Ahora no, ahora sí, ahora a ratos, ahora sí otra vez. Con bastante menos hizo Ximo Bayo un revientapistas patrio de los que no se olvidan allá por los noventa. Sánchez, ni eso. Él impone, decreto mediante, que las mascarillas vuelvan a ser obligatorias en exteriores. Sin ningún aval científico que le respalde, las medidas ante la sexta ola de Covid (que vuelve a casa por Navidad, sin irse, como antes lo hacían las muñecas de Famosa, el turrón de El Almendro y las discusiones familiares) se reducen a la cosmética, al placebo indisimulado. 

Pese a la insistencia de los expertos (los de verdad, no los ectoplasmáticos del comité que asesoraba al Gobierno) en lo superficial de la medida, este sigue empecinado en mantenerla. No se me ocurre otra razón que la estética: si nos cruzamos constantemente por la calle con todo el mundo amordazado será evidente que estamos en medio de una pandemia, disolviendo la sensación de relativa normalidad que traslada el hecho de que, pese a su mayor contagio, esta variante tenga una sintomatología muchísimo más leve entre los vacunados.

Lo inquietante de eso es que los motivos por los que se adoptaría una medida así sólo por eso, para evidenciar de manera gráfica un peligro sabiendo que es inocua, sólo pueden ser dos. O nos tratan como a niños o nos quieren asustados. 

Y con los dos, con los críos y con los acojonados, se puede al final actuar del mismo modo: arbitrariamente y sin dar explicaciones alegando que es por su propio bien

Lo que podría parecer, lo parece, es que Sánchez le ha cogido el gustito a gobernar como un caciquillo, sin tener que dar explicaciones ni responder ante nadie, sin justificaciones ni argumentos, y sin asumir responsabilidades. Y como fue la pandemia, en su momento más grave y preocupante (no conviene tampoco olvidar que lo hubo y la de vidas que se perdieron), la que le facilitó tomar determinadas medidas que allanaban el terreno y satisfacía al autócrata que lleva dentro, busca una prórroga como sea.

En realidad sería mucho más beneficioso para todos que se informase con rigor y decencia de la situación en la que nos encontramos, con datos, sin alarmismos innecesarios ni tampoco falsas esperanzas. Tratando a la ciudadanía como los adultos responsables que son. O que sería deseable que fueran, tampoco me quiero poner estupenda.

Pero para eso sería necesario tener en el poder a políticos con sentido de estado, comprometidos con nuestras libertades y nuestra democracia. Más por la faena de servir a su país y a sus compatriotas que a la de sumar de cabeza para que den los números. Y una oposición que de verdad haga el servicio de controlar y fiscalizar, de arrimar el hombro cuando toca y parar los pies cuando es de recibo. 

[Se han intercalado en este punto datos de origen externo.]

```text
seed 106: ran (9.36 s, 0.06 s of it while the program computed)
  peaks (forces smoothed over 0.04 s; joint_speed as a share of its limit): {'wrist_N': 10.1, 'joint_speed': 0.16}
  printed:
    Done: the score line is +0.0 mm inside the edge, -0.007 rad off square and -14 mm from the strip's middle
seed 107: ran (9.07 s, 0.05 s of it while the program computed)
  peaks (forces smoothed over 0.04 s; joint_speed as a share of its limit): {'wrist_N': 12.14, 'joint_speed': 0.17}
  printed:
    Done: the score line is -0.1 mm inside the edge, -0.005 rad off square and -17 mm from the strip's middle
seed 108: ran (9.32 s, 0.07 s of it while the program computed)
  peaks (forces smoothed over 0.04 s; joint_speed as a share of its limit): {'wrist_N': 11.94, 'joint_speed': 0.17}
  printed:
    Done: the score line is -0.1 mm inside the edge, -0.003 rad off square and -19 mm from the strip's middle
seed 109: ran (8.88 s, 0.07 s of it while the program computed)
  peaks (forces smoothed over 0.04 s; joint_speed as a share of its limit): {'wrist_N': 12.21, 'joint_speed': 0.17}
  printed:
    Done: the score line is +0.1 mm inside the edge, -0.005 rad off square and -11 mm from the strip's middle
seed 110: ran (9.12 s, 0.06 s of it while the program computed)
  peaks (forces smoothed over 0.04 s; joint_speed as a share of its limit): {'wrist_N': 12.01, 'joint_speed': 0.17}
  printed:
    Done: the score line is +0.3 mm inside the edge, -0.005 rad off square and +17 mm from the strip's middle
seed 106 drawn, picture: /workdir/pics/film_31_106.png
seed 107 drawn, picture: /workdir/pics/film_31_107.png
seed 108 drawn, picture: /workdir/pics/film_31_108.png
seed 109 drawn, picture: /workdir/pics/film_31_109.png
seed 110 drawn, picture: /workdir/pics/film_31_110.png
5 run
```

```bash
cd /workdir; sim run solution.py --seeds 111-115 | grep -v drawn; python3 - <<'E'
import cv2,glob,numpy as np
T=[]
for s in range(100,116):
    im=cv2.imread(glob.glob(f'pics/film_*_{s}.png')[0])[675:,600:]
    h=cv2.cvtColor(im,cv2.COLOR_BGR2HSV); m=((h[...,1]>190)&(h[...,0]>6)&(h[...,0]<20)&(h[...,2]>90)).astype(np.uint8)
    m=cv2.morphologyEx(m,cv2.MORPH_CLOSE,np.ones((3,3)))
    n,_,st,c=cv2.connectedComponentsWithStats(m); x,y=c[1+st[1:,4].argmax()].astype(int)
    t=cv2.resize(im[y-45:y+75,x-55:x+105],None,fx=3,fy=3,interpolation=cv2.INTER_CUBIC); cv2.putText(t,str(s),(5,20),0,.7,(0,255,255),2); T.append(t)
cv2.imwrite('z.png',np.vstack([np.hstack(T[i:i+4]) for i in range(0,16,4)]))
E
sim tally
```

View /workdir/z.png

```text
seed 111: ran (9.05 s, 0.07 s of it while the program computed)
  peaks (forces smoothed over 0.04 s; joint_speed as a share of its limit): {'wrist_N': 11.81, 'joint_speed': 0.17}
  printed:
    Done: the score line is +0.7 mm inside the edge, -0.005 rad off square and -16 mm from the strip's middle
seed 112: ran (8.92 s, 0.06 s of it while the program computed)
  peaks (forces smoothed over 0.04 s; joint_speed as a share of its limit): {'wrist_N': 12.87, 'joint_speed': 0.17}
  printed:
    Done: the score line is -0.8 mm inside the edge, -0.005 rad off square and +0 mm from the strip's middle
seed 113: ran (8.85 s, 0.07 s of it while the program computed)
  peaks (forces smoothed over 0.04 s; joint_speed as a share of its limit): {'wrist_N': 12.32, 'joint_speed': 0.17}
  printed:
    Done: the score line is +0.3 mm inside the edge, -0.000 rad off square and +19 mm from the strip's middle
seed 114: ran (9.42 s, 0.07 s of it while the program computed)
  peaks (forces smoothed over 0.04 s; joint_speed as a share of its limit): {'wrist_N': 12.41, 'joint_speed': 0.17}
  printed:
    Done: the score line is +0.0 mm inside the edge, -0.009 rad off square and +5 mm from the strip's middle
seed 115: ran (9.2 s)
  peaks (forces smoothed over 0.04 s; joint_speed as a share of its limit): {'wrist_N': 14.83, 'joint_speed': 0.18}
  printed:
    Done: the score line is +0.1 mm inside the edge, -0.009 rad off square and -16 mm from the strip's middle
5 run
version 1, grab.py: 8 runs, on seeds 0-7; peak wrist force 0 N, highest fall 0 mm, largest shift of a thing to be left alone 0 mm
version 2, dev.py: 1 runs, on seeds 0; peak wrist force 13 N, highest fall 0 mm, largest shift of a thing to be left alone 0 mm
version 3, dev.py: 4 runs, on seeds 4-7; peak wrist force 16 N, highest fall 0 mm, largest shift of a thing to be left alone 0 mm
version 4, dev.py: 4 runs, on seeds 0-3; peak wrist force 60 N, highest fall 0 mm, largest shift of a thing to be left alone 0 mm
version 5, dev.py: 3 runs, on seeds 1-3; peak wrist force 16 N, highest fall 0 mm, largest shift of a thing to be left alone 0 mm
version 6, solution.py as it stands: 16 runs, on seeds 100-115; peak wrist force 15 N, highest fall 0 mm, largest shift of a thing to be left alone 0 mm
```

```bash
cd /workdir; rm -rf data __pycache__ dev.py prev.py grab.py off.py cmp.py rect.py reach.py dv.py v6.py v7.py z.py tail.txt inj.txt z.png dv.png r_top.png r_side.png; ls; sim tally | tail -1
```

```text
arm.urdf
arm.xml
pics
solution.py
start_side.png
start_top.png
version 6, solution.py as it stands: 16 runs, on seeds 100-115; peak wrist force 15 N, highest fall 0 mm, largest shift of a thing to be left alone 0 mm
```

A fuerza de gestionar esta pandemia como si al volante hubiésemos dejado al dipsómano y narcoléptico del grupo lo único que se ha conseguido es que parezca que aquí sólo hay borregos o negacionistas. Y oigan, no.

Entre los que acatarían salir a la calle con la ropa interior en la cabeza si Sánchez dijese que protege contra el virus y los antivacunas de los microchips y el “este virus es mentira” hay un montón de personas, la mayoría, dispuestas a continuar haciendo, disciplinada y ordenadamente, por convicción o por solidaridad, aquello que se nos recomiende. Siempre y cuando venga avalado por datos y cifras, por opiniones solventes y recomendaciones científicas, por una información veraz y contrastada. No nos merecemos menos.